Cars represent the Socs power and the greasers’ vulnerability. Because their parents can afford to buy them their “tuff” cars, the Socs have increased mobility and protection. The greasers, who move mostly on foot, are physically vulnerable in comparison to the Socs. Still, greasers like Darry, Sodapop, and Steve do have contact with automobiles—they repair them. We can interpret this interaction with cars positively or negatively. On one hand, it symbolizes how the greasers have a more direct and well-rounded experience than the Socs with the gritty realities of life.
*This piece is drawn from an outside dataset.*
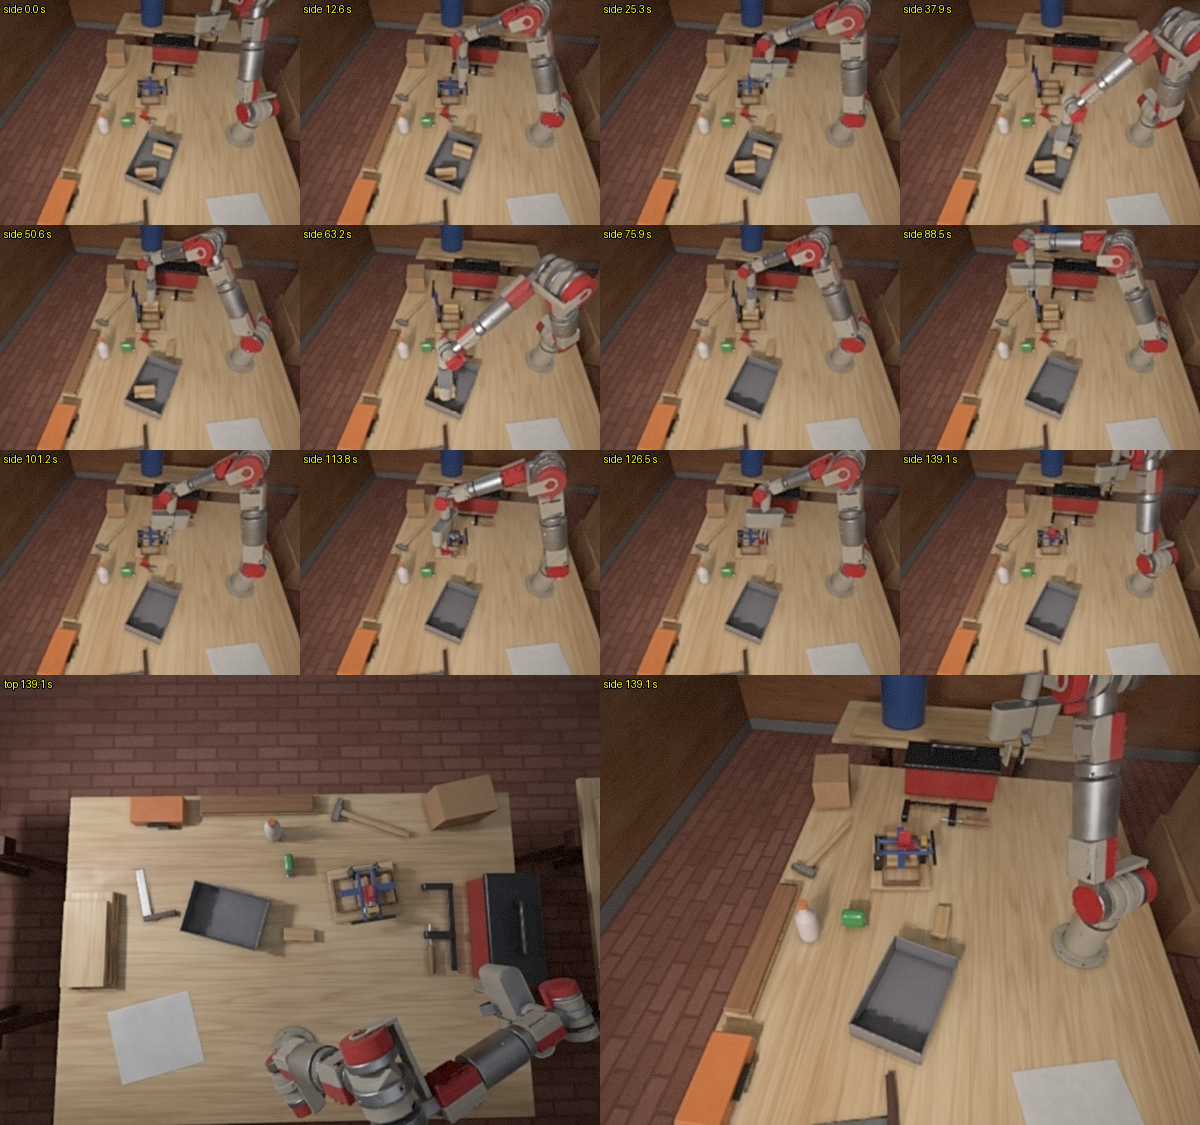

On the other hand, the fact that the greasers must service and care for Soc possessions demonstrates that the Socs have the power to oppress the greasers.

Bob’s Rings

Bob Sheldon’s rings function similarly to the Socs’ cars. Throughout literature, rings and jewellery have been traditional symbols of wealth. The rings in this story represent the physical power that accompanies wealth. By using his rings as combative weapons, Bob takes advantage of his economic superiority over Ponyboy and the other greasers, using his wealth to injure his opponents.

Greaser Hair

The greasers cannot afford rings, cars, or other physical trappings of power that the Socs enjoy. Consequently, they must resort to more affordable markers of identity. By wearing their hair in a specific style, greasers distinguish themselves from other social groups. Conservative cultural values of the 1960s called for men to keep their hair short, and the greaser style is a clear transgression of this social convention. It is not only distinctive, but, as a physical characteristic, this hair is truly an organic part of the greaser persona. When the Socs jump Ponyboy at the beginning of the novel, they ask him if he wants a haircut and threaten to cut off his hair. By doing so, they would rob him of his identity.